US Open Note – Ugly retail sales data question Fed tightening; dollar plummets to fresh lows



Stocks to close the week in the red; banking earnings beat estimates

Fed policymakers keep throwing cold water on stock markets, highlighting that a faster pace of higher interest rates will be required to cool inflation from March onwards, as persisting pandemic-led supply bottlenecks might create additional price pressures in the coming months.

The Fed’s No.2 official Lael Brainard and the Chicago Fed President Charles Evans were the last on the call on Thursday, with tech stocks driving the Nasdaq 100 down by 2.5%. The S&P 500 could not overcome the 4,200 ceiling, moving rapidly lower as well, while the Dow Jones managed to survive with softer injuries once again.

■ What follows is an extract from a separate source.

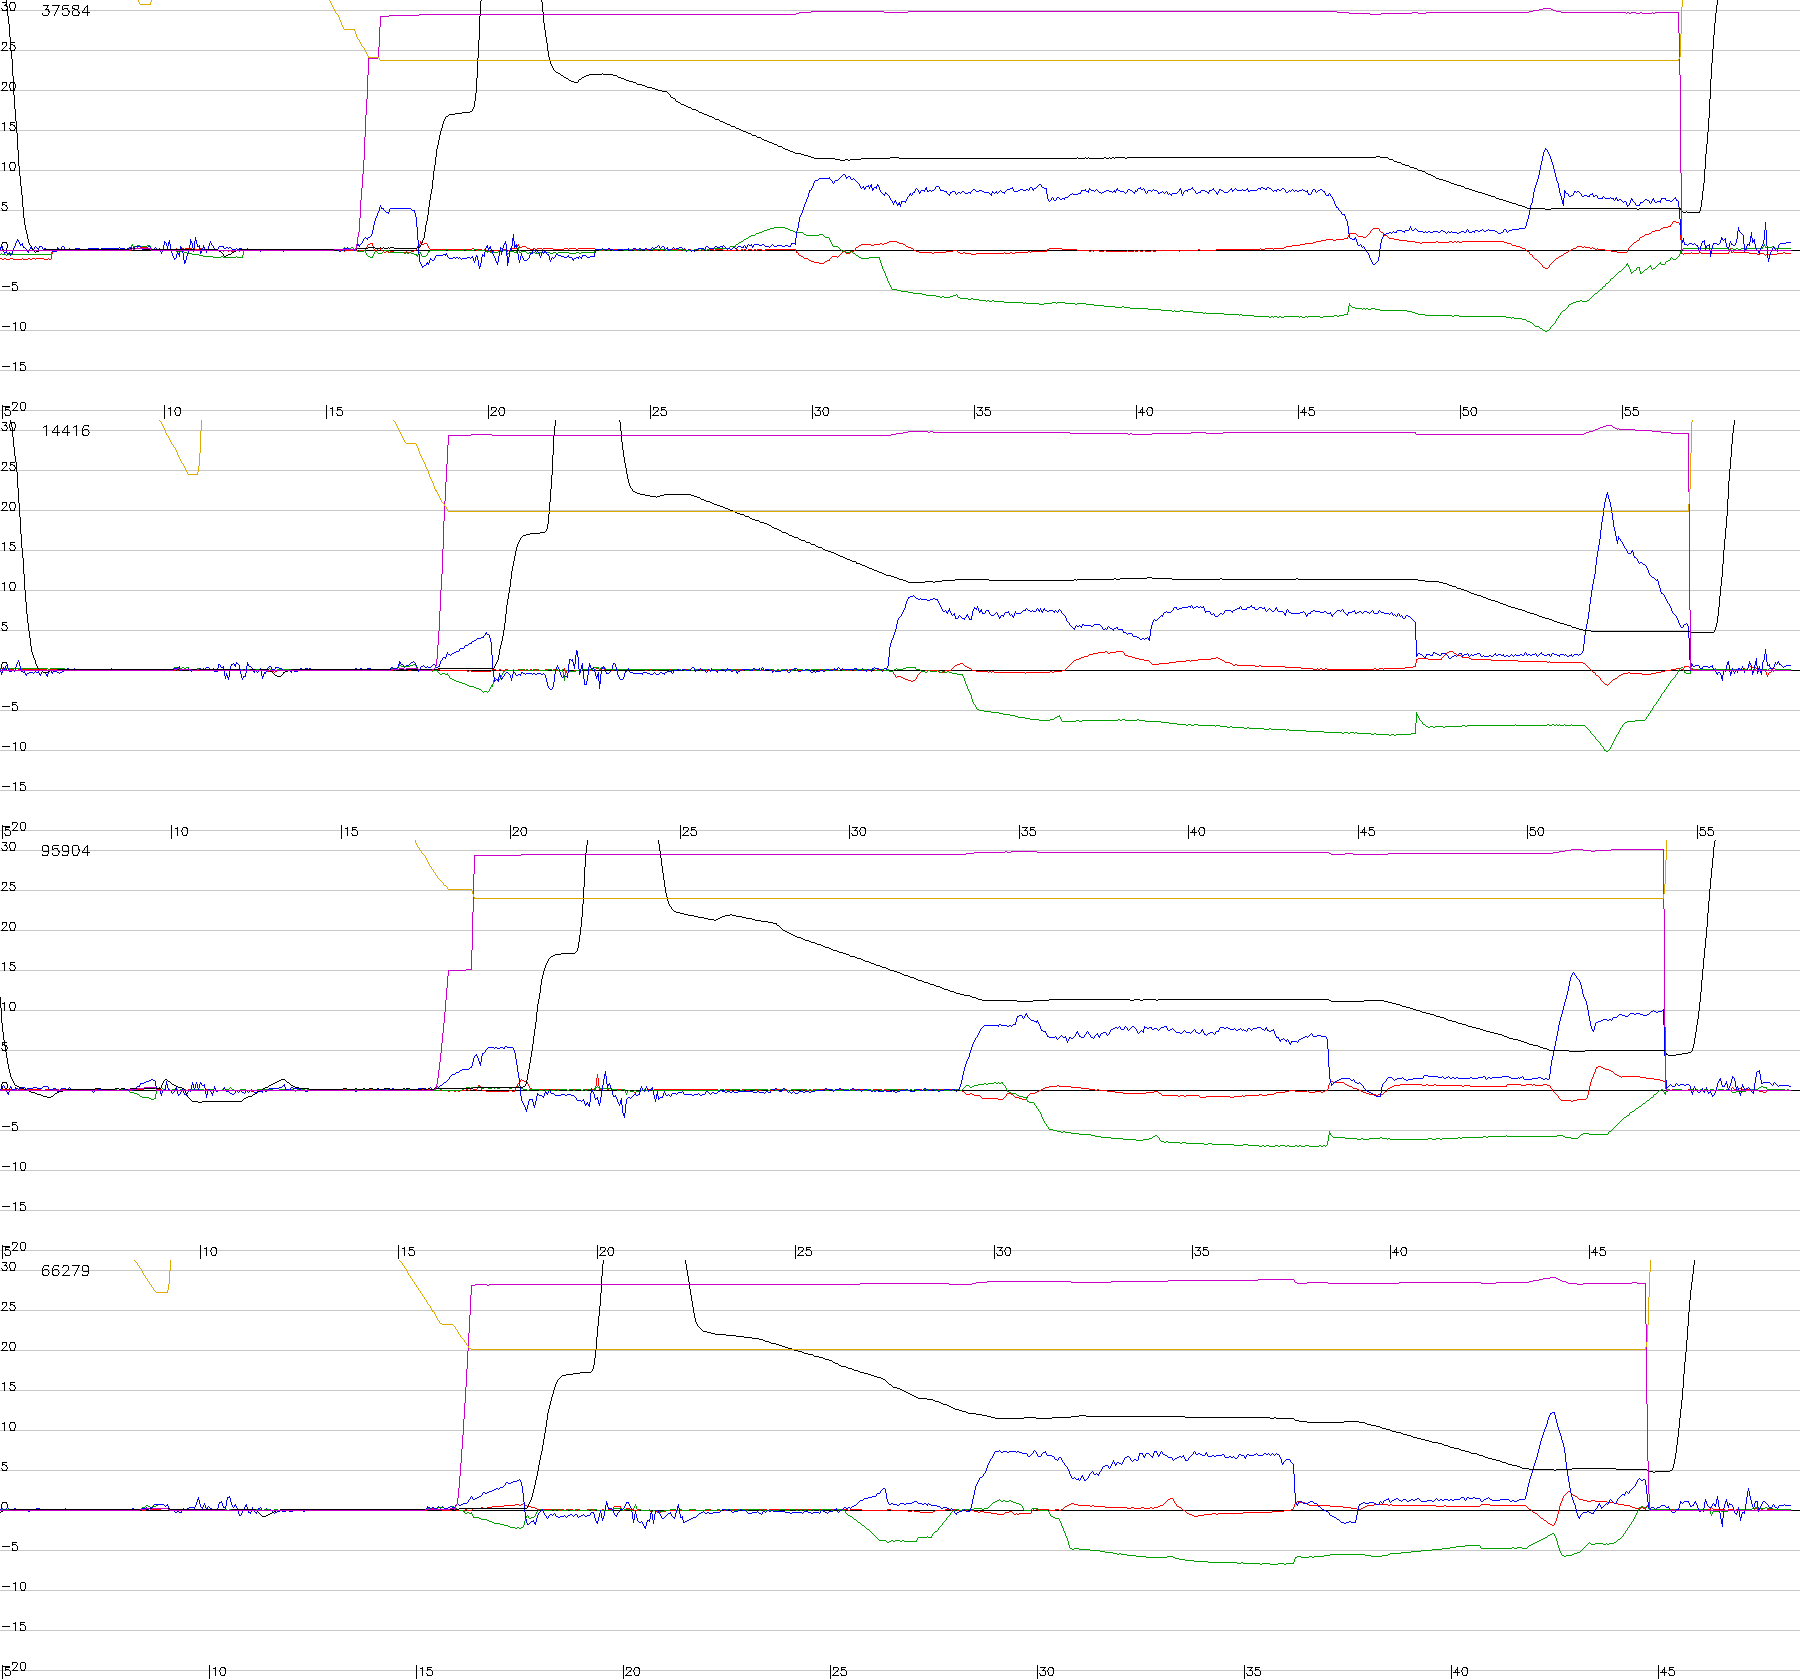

The bearish mood could extend to Friday’s session according to US futures even if Q4 banking earnings from JPMorgan beat analysts’ expectations on softer credit losses and loan growth, marking a profitable end to the year. Citigroup reported a 26% drop in profits but could still perform better than analysts estimated.

Europe continues to trade in the red, with technology and utility stocks printing the largest declines in the pan-European STOXX 600.

US retail sales miss forecasts; dollar sell-off continues

Turning to the FX markets, the hawkish talk from Fed speakers was strangely a sell-the fact event for the dollar as investors shift funds to bond markets, pressing Treasury yields lower. The dollar index is facing its largest weekly loss since early November, but only a sustainable drop below 94.50, which is currently under examination, would ruin its medium-term upward pattern.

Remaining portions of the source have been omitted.